I had a conversation with @Jbutler-helpful on March 16th, 2023 about the Open-Know-Where as an initiative.
The main points of discussion were:
- OKW’s current tools, documentation, and the shown list of resources:
- Prototype Folium map:
This map is generated using Python, by reading database files. This example uses GeoJson but it can be used to read, CSV, Sqlite, and so on converting the files to Dataframes.
Link: Prototype map
- Data analysis of machines in Fab Labs:
This is a data scrapping exercise where data from fablabs.io has been analyzed and matched to Fablab locations with the output being a quantification of machines, and classification of machines by clustering tags to the [‘3d printing’, ‘laser’, ‘precision_milling’, ‘cnc_milling’, ‘vinyl_cutting’] capabilities classification.

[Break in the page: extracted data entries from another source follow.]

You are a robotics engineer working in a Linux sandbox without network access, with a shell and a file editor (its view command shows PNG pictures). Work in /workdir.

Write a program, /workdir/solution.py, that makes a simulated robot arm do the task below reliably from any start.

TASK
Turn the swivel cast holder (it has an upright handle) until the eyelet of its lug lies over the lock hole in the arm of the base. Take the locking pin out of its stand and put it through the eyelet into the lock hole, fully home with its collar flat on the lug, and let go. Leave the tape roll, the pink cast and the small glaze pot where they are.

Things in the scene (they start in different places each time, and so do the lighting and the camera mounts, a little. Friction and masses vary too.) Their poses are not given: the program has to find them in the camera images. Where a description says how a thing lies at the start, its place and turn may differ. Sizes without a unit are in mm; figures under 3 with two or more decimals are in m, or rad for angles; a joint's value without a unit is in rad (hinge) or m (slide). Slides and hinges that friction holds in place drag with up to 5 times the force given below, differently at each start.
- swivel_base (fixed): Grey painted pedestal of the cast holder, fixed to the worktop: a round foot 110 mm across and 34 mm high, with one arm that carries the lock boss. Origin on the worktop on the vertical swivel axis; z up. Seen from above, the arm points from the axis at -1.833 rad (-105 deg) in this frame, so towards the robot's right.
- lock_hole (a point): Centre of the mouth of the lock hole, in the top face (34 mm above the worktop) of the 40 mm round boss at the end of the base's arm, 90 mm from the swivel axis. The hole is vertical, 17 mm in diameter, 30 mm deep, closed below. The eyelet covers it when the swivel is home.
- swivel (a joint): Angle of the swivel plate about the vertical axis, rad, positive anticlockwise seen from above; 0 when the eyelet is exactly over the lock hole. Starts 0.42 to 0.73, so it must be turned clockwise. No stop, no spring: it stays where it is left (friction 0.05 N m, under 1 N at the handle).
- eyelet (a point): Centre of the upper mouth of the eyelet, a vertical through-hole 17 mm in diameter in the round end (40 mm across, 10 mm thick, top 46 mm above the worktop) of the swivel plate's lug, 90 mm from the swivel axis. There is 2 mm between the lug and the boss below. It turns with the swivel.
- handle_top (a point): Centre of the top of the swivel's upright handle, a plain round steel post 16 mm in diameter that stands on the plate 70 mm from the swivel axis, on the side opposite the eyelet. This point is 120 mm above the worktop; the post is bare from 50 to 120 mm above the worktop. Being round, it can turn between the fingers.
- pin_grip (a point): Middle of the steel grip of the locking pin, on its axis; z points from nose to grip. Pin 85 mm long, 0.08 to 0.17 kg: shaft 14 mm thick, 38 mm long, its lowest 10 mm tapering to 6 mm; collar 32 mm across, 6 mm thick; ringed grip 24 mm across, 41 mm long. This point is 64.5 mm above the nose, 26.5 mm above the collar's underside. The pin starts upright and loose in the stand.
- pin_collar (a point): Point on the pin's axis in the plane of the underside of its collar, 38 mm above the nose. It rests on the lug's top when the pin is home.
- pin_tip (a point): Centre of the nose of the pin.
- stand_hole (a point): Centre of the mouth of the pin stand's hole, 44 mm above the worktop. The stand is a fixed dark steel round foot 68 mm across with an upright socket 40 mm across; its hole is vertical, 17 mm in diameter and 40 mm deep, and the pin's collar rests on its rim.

Link: Machines in FabLabs classification, geolocation, and data analysis.
- Current infrastructure of the OKW:
- OKW Map diagram:
This diagram represents the current workstream (That is a work in progress) for the OKW map of manufacturing.
Link: OKW map page
We talked about these initiatives:
OKH intersection with OKW:
- Machines classification process and taxonomy:
- Description: Taxonomy that defines and classifies the machines by Machine type, Manufacture process, and Material type inputs.
- Matching OKH and OKW.
- Description: Match OKH and OKW documents by Geographical area, manufacturing process, production rates, and materials.
- Book recommendations:
- Requests by James:
- Add James to the communications stream and keep frequent meetups about OKW. Done, passed to @schutton.
- Have an OKW standard specification ERD description document in YAML format.
- How to export Jupyter notebooks to interactive HTML files.
- Summary of Jupyter notebooks by IoPA DevOps.